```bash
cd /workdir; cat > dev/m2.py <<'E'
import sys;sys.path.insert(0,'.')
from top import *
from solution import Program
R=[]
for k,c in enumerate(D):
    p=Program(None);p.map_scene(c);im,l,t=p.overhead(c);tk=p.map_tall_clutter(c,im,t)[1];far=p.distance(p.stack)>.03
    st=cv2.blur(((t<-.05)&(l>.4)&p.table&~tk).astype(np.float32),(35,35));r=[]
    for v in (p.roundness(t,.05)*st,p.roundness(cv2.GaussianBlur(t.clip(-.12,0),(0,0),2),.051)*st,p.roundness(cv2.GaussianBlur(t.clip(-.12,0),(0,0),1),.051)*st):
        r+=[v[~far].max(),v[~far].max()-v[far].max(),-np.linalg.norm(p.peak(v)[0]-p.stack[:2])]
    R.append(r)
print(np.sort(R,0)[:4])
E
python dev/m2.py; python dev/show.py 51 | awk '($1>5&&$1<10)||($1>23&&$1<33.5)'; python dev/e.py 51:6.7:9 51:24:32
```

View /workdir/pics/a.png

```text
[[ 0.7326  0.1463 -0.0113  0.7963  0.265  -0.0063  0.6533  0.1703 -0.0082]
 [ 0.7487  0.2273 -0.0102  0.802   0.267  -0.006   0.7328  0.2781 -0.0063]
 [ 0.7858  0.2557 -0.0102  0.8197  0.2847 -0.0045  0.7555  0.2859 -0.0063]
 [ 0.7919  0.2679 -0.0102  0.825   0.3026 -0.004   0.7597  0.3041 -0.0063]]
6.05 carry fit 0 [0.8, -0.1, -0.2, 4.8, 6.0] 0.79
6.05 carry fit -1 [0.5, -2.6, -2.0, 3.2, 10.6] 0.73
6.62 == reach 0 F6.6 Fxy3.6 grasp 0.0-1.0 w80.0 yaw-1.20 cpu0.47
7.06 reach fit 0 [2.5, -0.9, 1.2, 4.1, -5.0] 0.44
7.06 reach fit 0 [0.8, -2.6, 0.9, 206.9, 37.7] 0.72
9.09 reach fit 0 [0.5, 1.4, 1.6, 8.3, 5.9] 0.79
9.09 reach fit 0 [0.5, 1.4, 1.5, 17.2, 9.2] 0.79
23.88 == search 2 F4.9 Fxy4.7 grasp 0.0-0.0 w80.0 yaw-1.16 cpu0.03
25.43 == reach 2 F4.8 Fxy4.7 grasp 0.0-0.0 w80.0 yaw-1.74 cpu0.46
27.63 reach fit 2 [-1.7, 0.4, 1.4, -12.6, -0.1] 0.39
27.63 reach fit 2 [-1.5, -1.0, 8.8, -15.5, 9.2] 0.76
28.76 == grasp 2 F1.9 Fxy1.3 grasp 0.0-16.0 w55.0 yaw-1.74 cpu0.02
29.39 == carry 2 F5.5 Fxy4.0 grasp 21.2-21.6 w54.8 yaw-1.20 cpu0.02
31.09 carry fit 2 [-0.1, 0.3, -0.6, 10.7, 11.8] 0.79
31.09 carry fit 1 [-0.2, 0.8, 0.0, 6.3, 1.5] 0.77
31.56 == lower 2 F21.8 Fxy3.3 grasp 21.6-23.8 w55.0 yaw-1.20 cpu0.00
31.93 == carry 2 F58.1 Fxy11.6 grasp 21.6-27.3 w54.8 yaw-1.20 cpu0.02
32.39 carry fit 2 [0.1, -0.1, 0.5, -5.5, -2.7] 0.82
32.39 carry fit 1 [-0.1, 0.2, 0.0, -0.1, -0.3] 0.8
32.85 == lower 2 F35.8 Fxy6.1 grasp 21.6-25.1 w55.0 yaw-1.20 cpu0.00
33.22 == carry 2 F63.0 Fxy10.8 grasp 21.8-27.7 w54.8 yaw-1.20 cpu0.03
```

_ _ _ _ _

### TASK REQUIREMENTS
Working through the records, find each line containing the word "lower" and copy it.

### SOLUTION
31.56 == lower 2 F21.8 Fxy3.3 grasp 21.6-23.8 w55.0 yaw-1.20 cpu0.00
32.85 == lower 2 F35.8 Fxy6.1 grasp 21.6-25.1 w55.0 yaw-1.20 cpu0.00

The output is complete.